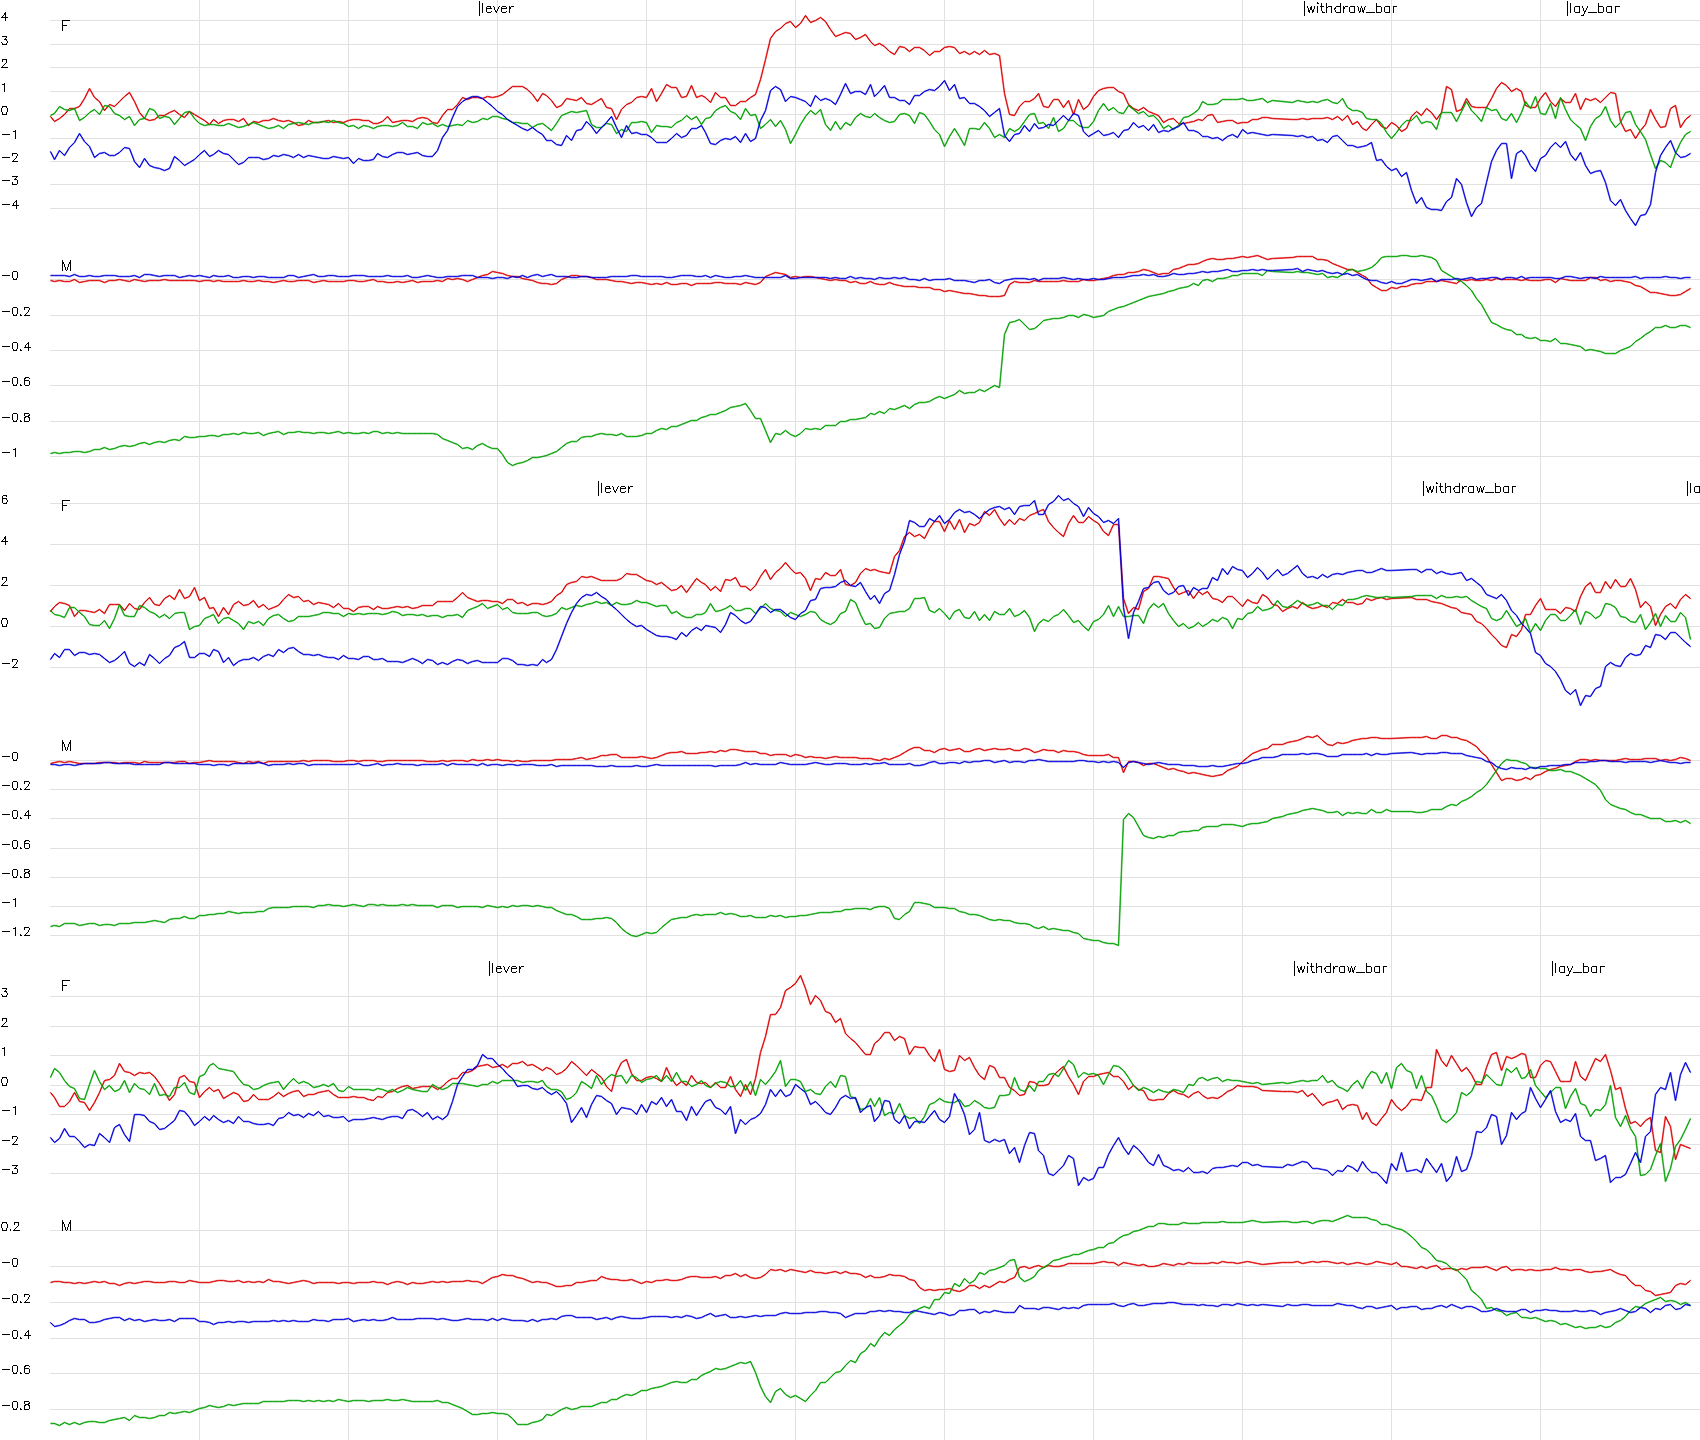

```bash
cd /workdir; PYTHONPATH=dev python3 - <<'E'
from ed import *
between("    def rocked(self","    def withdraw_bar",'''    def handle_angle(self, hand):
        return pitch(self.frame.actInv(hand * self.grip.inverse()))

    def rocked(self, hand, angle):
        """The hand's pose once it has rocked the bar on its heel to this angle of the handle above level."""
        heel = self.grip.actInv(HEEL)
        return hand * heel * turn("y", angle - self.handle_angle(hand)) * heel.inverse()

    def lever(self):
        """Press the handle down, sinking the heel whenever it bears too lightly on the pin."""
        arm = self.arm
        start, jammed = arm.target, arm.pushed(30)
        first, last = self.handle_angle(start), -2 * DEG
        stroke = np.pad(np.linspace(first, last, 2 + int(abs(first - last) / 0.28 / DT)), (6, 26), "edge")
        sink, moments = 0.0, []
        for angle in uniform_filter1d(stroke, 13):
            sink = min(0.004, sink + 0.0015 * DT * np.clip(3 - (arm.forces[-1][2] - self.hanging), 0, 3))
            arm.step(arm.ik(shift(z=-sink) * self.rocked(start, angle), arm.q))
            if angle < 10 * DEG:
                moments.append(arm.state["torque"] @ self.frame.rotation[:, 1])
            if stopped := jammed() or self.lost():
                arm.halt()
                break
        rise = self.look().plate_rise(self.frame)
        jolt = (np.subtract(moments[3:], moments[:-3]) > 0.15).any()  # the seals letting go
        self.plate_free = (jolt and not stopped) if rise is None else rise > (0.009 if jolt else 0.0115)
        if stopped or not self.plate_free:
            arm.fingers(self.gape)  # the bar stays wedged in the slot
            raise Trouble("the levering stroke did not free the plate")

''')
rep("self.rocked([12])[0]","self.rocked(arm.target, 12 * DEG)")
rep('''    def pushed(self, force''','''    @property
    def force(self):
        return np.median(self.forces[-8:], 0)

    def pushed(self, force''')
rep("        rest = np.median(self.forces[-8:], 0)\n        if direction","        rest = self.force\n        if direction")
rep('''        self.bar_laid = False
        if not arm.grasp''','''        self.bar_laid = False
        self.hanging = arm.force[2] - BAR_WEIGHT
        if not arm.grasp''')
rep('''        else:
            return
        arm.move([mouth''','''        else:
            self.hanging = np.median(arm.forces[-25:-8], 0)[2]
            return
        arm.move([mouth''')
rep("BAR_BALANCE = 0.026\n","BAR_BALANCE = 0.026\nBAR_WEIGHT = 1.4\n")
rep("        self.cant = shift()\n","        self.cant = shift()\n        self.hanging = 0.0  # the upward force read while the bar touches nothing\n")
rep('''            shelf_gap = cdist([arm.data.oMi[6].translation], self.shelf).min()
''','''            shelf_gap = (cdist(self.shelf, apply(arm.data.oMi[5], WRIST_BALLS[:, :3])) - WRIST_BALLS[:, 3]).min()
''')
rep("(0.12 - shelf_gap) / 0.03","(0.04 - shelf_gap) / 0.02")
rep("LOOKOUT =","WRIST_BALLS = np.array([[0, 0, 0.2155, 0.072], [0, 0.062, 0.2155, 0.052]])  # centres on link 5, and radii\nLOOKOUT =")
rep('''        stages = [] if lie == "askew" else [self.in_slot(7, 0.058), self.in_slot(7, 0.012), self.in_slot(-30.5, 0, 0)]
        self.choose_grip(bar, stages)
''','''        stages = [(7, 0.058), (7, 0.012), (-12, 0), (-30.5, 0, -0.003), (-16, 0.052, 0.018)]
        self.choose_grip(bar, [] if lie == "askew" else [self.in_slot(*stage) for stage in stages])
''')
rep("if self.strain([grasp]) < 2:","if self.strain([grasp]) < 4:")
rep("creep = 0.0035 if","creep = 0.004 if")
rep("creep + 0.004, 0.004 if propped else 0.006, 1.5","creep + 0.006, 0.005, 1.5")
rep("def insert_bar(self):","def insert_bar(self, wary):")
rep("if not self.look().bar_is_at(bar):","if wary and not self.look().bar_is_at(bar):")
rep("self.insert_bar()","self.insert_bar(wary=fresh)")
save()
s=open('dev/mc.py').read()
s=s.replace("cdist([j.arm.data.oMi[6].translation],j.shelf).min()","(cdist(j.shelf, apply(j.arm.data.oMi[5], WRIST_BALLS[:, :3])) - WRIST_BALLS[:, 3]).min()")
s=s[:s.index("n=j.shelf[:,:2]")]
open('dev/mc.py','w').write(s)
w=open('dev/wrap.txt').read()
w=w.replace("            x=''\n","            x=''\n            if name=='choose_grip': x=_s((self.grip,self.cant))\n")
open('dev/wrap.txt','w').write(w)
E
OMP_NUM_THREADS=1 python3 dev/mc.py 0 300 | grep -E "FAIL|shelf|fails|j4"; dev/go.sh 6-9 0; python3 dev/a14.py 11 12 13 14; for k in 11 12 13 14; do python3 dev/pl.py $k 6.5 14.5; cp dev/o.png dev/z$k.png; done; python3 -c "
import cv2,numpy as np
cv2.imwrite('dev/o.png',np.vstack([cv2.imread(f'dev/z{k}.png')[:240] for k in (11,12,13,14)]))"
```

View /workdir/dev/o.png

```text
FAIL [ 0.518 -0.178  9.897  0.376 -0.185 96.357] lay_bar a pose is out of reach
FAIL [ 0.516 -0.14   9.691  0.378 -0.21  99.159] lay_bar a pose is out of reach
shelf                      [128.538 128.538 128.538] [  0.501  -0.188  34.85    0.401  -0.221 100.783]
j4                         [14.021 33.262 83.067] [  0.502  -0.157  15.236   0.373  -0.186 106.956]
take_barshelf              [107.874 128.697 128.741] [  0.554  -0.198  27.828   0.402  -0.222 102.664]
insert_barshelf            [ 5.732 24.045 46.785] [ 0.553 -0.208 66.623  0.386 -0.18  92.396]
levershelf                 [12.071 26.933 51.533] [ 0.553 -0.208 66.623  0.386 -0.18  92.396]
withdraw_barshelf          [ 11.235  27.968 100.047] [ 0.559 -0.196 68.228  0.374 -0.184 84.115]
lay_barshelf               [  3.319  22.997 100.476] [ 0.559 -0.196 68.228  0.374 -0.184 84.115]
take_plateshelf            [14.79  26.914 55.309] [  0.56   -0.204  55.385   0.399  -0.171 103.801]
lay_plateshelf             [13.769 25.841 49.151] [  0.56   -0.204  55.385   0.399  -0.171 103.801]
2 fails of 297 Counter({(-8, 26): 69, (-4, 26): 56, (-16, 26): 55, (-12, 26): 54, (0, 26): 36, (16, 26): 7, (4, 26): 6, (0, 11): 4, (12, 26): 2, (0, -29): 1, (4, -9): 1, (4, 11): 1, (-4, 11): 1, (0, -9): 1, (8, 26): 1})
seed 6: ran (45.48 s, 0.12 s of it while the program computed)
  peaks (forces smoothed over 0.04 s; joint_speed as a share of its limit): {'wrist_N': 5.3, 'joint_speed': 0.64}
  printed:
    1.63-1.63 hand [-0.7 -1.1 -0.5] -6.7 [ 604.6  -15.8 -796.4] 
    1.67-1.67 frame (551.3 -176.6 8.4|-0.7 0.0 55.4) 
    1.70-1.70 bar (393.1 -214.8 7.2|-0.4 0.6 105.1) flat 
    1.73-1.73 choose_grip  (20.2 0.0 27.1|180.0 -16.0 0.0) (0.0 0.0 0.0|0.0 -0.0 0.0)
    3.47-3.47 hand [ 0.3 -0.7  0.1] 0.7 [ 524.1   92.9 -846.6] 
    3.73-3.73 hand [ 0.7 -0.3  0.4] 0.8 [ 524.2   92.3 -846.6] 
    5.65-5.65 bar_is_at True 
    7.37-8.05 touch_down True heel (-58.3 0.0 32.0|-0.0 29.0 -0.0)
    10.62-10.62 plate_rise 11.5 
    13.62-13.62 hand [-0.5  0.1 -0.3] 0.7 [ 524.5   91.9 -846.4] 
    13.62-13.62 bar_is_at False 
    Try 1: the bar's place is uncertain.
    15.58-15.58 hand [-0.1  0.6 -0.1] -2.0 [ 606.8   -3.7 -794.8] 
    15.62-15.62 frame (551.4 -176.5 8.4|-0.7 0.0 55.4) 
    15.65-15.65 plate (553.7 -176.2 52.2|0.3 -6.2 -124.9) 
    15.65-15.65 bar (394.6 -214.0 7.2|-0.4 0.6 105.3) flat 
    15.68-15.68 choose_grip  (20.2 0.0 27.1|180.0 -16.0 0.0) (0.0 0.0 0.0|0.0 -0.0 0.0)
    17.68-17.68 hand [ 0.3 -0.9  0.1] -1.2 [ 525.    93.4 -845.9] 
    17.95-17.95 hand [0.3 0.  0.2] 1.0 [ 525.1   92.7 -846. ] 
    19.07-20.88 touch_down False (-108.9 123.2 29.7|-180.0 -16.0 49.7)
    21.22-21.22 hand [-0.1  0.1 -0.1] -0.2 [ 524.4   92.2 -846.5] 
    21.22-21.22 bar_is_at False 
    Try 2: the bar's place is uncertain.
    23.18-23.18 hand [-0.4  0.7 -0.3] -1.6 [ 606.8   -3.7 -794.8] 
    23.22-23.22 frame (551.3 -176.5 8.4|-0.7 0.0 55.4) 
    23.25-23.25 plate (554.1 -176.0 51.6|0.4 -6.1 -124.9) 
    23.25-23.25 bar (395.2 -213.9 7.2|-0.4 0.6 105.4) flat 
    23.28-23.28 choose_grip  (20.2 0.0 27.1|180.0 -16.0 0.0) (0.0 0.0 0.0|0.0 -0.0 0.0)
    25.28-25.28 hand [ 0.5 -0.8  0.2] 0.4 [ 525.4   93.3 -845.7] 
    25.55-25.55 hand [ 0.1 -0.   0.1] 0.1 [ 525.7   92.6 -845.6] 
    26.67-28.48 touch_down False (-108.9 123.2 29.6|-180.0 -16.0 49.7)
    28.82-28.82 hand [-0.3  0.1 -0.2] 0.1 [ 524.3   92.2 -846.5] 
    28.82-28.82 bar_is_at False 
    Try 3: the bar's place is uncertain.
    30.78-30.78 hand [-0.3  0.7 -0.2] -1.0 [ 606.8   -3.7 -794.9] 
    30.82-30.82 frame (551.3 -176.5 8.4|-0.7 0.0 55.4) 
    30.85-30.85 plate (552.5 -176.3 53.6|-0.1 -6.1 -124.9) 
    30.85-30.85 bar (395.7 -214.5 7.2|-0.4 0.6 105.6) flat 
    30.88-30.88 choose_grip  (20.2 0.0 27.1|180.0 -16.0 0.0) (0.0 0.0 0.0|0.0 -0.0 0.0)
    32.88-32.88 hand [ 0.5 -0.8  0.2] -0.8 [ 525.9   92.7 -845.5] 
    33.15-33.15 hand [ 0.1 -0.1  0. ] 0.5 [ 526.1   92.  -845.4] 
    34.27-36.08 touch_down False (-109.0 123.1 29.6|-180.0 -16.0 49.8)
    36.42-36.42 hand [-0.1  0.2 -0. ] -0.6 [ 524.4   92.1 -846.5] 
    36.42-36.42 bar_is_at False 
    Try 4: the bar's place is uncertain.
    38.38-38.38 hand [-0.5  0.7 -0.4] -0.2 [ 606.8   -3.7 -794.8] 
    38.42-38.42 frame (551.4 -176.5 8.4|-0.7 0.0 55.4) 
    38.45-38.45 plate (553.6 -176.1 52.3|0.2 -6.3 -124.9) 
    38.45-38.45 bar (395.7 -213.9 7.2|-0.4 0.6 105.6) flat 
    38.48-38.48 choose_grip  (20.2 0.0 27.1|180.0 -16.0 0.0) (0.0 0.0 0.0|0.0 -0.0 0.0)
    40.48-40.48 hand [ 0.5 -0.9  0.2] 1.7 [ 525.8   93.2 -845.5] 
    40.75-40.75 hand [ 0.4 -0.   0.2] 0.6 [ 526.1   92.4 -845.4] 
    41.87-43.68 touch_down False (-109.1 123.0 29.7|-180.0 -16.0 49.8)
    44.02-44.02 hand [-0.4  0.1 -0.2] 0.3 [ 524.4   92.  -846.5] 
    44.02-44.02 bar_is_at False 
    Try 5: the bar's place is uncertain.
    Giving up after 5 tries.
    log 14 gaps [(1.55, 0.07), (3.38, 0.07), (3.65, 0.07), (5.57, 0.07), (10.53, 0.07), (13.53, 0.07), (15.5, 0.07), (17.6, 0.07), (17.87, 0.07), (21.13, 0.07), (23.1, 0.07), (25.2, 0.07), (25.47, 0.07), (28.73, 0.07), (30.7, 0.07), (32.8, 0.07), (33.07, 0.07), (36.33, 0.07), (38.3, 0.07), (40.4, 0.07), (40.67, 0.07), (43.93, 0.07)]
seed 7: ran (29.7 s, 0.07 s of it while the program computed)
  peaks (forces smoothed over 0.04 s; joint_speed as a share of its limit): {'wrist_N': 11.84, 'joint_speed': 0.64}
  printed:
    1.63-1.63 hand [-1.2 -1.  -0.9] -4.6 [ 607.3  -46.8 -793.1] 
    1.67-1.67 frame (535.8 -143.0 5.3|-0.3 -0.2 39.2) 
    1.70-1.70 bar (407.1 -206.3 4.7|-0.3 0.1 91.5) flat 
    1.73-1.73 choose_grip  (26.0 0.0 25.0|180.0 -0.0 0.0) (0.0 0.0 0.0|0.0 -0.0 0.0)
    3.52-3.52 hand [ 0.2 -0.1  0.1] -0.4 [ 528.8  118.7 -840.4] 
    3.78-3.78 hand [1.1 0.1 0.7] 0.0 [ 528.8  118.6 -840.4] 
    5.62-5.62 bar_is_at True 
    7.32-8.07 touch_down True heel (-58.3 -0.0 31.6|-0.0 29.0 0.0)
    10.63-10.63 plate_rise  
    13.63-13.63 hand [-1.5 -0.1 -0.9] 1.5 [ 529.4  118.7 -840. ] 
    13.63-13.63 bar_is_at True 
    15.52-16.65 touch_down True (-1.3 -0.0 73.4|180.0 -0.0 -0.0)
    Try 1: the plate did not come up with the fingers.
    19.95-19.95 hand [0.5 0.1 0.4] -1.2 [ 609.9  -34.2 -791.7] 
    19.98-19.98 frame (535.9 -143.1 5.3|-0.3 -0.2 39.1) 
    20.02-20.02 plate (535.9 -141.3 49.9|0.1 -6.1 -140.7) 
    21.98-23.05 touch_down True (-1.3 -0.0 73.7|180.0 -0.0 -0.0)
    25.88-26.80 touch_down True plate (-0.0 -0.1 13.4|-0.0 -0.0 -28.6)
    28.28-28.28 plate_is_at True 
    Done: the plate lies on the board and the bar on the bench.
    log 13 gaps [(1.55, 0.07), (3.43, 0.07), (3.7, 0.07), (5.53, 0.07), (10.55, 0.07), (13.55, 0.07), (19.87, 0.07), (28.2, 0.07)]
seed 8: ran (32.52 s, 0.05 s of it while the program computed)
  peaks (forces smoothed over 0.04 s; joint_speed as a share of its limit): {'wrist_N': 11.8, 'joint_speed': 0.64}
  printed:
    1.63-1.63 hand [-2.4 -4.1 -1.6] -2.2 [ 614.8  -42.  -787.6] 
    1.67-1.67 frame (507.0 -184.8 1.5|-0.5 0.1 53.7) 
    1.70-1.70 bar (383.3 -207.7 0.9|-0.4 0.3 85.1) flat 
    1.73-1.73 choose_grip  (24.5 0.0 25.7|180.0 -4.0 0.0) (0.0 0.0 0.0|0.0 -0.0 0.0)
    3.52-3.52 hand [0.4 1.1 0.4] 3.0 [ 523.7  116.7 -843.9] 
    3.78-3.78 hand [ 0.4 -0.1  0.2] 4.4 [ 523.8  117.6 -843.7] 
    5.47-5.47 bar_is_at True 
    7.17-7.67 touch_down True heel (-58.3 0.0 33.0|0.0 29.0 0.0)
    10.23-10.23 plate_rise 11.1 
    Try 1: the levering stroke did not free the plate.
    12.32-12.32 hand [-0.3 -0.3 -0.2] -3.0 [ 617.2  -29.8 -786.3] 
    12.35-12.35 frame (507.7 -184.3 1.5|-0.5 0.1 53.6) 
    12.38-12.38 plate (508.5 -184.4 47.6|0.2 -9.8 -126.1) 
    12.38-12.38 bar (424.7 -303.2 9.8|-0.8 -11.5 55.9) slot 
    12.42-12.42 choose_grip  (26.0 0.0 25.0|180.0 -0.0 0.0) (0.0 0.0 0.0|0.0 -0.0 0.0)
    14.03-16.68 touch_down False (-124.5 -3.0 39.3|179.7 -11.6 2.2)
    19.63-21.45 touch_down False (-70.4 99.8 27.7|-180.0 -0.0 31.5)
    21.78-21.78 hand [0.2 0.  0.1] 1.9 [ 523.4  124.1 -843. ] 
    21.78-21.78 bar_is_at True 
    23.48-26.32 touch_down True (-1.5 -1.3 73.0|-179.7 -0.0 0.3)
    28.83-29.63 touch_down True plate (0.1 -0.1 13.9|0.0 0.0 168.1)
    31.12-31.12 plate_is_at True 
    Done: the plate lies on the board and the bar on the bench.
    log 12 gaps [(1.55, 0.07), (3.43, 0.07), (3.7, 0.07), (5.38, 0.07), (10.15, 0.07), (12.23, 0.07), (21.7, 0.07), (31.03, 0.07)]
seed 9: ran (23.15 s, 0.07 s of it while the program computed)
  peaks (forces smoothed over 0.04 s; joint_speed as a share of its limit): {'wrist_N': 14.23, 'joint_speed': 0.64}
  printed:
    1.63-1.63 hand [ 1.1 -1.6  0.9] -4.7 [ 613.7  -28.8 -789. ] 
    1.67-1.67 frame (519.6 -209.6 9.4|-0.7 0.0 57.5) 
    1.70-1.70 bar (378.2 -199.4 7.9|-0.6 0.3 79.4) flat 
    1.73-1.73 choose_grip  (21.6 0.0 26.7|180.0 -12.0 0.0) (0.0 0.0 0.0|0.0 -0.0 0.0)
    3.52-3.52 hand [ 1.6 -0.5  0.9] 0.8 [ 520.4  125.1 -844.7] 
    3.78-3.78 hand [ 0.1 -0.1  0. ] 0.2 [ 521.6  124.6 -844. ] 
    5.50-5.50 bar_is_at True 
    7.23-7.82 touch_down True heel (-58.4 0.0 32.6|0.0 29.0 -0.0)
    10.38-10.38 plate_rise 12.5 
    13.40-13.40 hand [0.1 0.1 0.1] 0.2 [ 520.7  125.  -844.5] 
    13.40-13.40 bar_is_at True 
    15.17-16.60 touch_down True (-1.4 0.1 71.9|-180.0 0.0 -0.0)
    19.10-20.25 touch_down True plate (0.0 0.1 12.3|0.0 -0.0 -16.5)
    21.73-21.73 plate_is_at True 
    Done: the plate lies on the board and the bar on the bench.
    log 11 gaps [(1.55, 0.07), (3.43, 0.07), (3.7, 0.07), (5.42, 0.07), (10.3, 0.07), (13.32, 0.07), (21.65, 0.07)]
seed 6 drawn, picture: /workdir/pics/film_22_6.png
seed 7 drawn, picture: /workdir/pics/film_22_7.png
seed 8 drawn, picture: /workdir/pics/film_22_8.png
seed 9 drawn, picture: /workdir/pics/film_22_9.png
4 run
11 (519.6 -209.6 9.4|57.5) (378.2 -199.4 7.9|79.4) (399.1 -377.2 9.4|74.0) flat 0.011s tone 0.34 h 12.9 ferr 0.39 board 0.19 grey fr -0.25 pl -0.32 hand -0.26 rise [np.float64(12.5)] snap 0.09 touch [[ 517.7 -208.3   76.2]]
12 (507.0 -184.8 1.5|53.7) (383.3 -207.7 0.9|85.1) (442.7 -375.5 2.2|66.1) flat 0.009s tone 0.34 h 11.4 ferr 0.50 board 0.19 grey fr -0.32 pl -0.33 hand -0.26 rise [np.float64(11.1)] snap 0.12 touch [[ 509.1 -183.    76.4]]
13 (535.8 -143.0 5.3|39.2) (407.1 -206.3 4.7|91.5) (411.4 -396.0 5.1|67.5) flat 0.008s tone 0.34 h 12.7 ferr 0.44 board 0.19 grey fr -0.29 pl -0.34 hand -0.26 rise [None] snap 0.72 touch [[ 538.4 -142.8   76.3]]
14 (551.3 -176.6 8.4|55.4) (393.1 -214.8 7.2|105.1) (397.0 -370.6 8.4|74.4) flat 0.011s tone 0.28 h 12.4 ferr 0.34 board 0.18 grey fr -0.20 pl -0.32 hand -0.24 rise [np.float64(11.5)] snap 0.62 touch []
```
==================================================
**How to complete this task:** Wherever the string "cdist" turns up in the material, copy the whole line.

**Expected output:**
rep('''            shelf_gap = cdist([arm.data.oMi[6].translation], self.shelf).min()
''','''            shelf_gap = (cdist(self.shelf, apply(arm.data.oMi[5], WRIST_BALLS[:, :3])) - WRIST_BALLS[:, 3]).min()
s=s.replace("cdist([j.arm.data.oMi[6].translation],j.shelf).min()","(cdist(j.shelf, apply(j.arm.data.oMi[5], WRIST_BALLS[:, :3])) - WRIST_BALLS[:, 3]).min()")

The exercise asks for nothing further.